In a few years, if you’re in a theater watching some sci-fi robot thriller, a real-life battle of the machines might unfold quietly before you: gadgets at the front of the house may seek out the optical signatures of bootleggers’ camcorders, then fire narrow beams of light directly into the lenses, blinding the cameras and saving the day for Hollywood’s bottom line.

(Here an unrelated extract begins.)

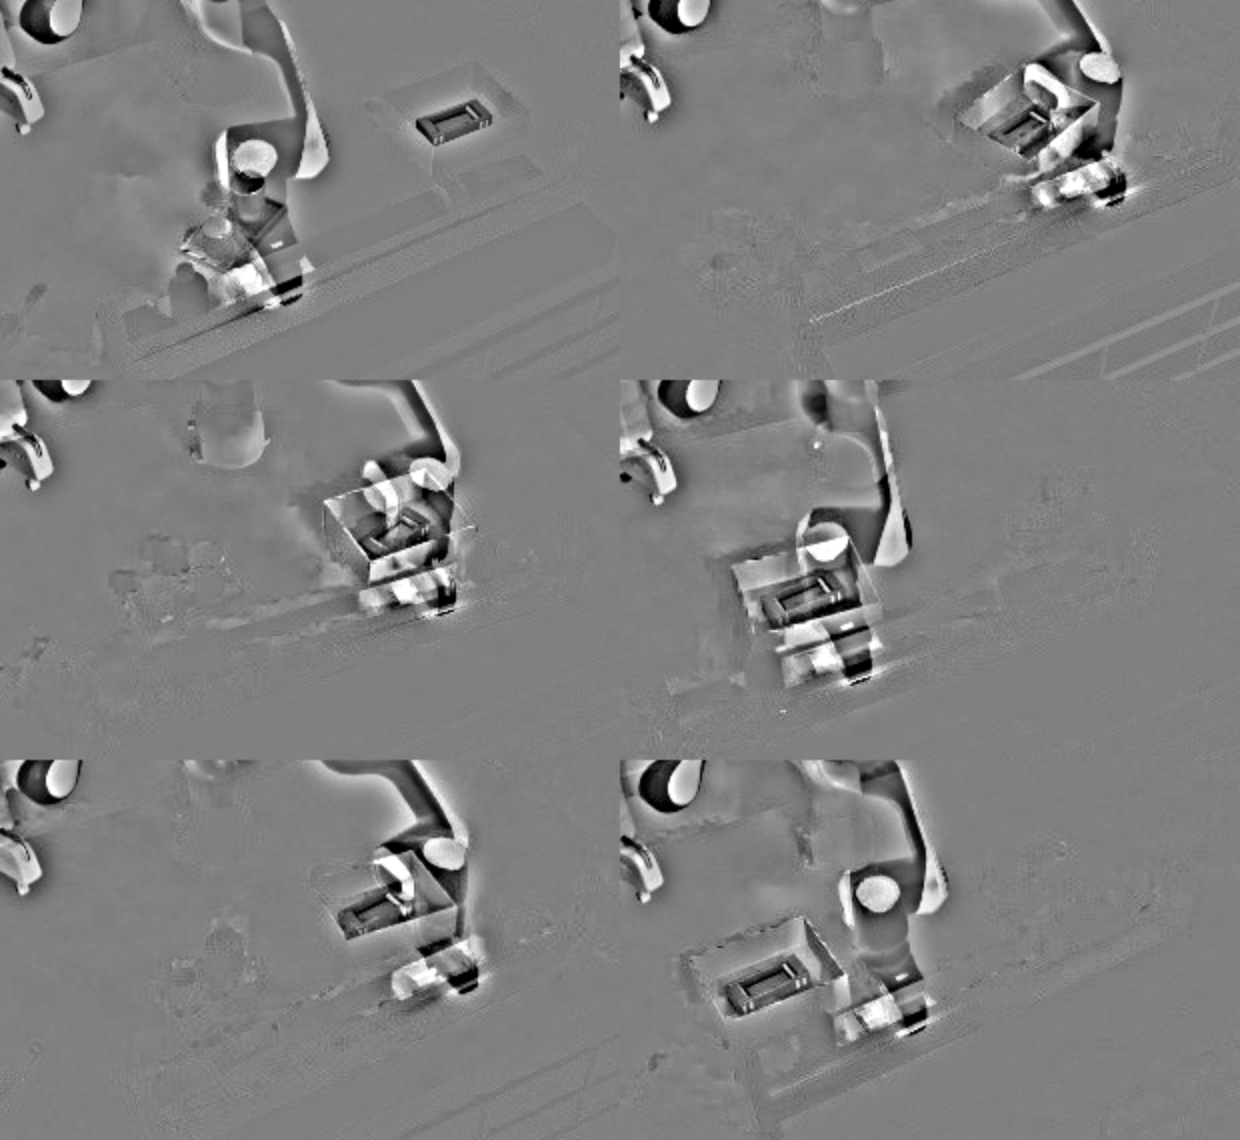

With the Motion Picture Association of America estimating that piracy of newly released movies involves in-theater camcorders 90 percent of the time, a counteroffensive is taking shape. Technology prototyped by researchers at the Georgia Institute of Technology in June exploits the fact that all digital cameras use light-catching sensors that also reflect light back. The Georgia Tech system shines a weak infrared beam–invisible to humans–into the audience and identifies cameras by the reflected infrared light. If the system spots a camcorder, it zaps it with a narrow beam of white light, producing large splotches on the recording. Gregory Abowd, the computer scientist who led development of the technology, has launched a startup company to commercialize it, DominINC.
A different approach comes from the Content Security subsidiary of Paris-based Thomson, which opened a demo center in Burbank, CA, this year. Its technology damages illicit recordings by doctoring the movies themselves, digitally inserting extra frames containing things like flashes of light or the words “illegal copy,” says chief technology officer Jian Zhao.
The inserted frames are undetectable to people in the theater, but because of the difference between movie and video frame rates, they show up in the pirated copies. The doctored frames appear at random rates so bootleggers can’t beat the system.
Brad Hunt, chief technology officer for the Motion Picture Association, says the industry wants to make sure such technologies won’t distract moviegoers. But with hundreds of millions of dollars on the line, the industry is eager for solutions in the next several years, he says.